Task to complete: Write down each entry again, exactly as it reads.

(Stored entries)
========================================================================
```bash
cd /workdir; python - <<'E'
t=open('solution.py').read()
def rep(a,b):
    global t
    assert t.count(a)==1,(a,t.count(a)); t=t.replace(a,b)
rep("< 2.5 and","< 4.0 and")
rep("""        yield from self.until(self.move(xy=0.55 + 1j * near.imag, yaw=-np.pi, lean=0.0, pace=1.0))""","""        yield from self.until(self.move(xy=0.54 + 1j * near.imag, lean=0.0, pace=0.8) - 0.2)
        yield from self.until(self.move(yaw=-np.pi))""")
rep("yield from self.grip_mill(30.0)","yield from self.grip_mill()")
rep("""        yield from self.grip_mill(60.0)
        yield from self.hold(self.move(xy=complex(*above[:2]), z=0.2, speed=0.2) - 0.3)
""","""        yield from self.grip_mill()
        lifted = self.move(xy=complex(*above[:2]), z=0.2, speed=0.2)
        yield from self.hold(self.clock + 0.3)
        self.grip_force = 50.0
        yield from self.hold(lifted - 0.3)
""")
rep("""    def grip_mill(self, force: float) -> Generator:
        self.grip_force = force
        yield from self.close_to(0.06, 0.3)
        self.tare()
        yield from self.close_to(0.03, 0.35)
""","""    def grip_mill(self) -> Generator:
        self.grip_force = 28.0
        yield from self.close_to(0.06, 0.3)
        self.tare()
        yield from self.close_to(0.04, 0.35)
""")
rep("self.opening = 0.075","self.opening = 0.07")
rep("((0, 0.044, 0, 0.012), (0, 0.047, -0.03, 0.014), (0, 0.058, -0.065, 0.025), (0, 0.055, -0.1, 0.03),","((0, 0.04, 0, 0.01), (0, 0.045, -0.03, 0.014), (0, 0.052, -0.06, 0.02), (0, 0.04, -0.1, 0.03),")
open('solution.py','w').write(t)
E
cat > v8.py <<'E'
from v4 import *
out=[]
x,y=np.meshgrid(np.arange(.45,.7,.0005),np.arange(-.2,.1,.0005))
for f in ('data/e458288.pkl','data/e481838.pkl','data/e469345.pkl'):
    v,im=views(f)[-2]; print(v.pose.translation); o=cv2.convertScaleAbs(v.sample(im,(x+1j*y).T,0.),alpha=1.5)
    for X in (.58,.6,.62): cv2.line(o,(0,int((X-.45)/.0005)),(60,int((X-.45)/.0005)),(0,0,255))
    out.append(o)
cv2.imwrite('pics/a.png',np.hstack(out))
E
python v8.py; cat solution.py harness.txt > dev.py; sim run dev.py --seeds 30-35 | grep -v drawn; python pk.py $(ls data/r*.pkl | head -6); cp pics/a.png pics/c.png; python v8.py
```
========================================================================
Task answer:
```bash
cd /workdir; python - <<'E'
t=open('solution.py').read()
def rep(a,b):
    global t
    assert t.count(a)==1,(a,t.count(a)); t=t.replace(a,b)
rep("< 2.5 and","< 4.0 and")
rep("""        yield from self.until(self.move(xy=0.55 + 1j * near.imag, yaw=-np.pi, lean=0.0, pace=1.0))""","""        yield from self.until(self.move(xy=0.54 + 1j * near.imag, lean=0.0, pace=0.8) - 0.2)
        yield from self.until(self.move(yaw=-np.pi))""")
rep("yield from self.grip_mill(30.0)","yield from self.grip_mill()")
rep("""        yield from self.grip_mill(60.0)
        yield from self.hold(self.move(xy=complex(*above[:2]), z=0.2, speed=0.2) - 0.3)
""","""        yield from self.grip_mill()
        lifted = self.move(xy=complex(*above[:2]), z=0.2, speed=0.2)
        yield from self.hold(self.clock + 0.3)
        self.grip_force = 50.0
        yield from self.hold(lifted - 0.3)
""")
rep("""    def grip_mill(self, force: float) -> Generator:
        self.grip_force = force
        yield from self.close_to(0.06, 0.3)
        self.tare()
        yield from self.close_to(0.03, 0.35)
""","""    def grip_mill(self) -> Generator:
        self.grip_force = 28.0
        yield from self.close_to(0.06, 0.3)
        self.tare()
        yield from self.close_to(0.04, 0.35)
""")
rep("self.opening = 0.075","self.opening = 0.07")
rep("((0, 0.044, 0, 0.012), (0, 0.047, -0.03, 0.014), (0, 0.058, -0.065, 0.025), (0, 0.055, -0.1, 0.03),","((0, 0.04, 0, 0.01), (0, 0.045, -0.03, 0.014), (0, 0.052, -0.06, 0.02), (0, 0.04, -0.1, 0.03),")
open('solution.py','w').write(t)
E
cat > v8.py <<'E'
from v4 import *
out=[]
x,y=np.meshgrid(np.arange(.45,.7,.0005),np.arange(-.2,.1,.0005))
for f in ('data/e458288.pkl','data/e481838.pkl','data/e469345.pkl'):
    v,im=views(f)[-2]; print(v.pose.translation); o=cv2.convertScaleAbs(v.sample(im,(x+1j*y).T,0.),alpha=1.5)
    for X in (.58,.6,.62): cv2.line(o,(0,int((X-.45)/.0005)),(60,int((X-.45)/.0005)),(0,0,255))
    out.append(o)
cv2.imwrite('pics/a.png',np.hstack(out))
E
python v8.py; cat solution.py harness.txt > dev.py; sim run dev.py --seeds 30-35 | grep -v drawn; python pk.py $(ls data/r*.pkl | head -6); cp pics/a.png pics/c.png; python v8.py
```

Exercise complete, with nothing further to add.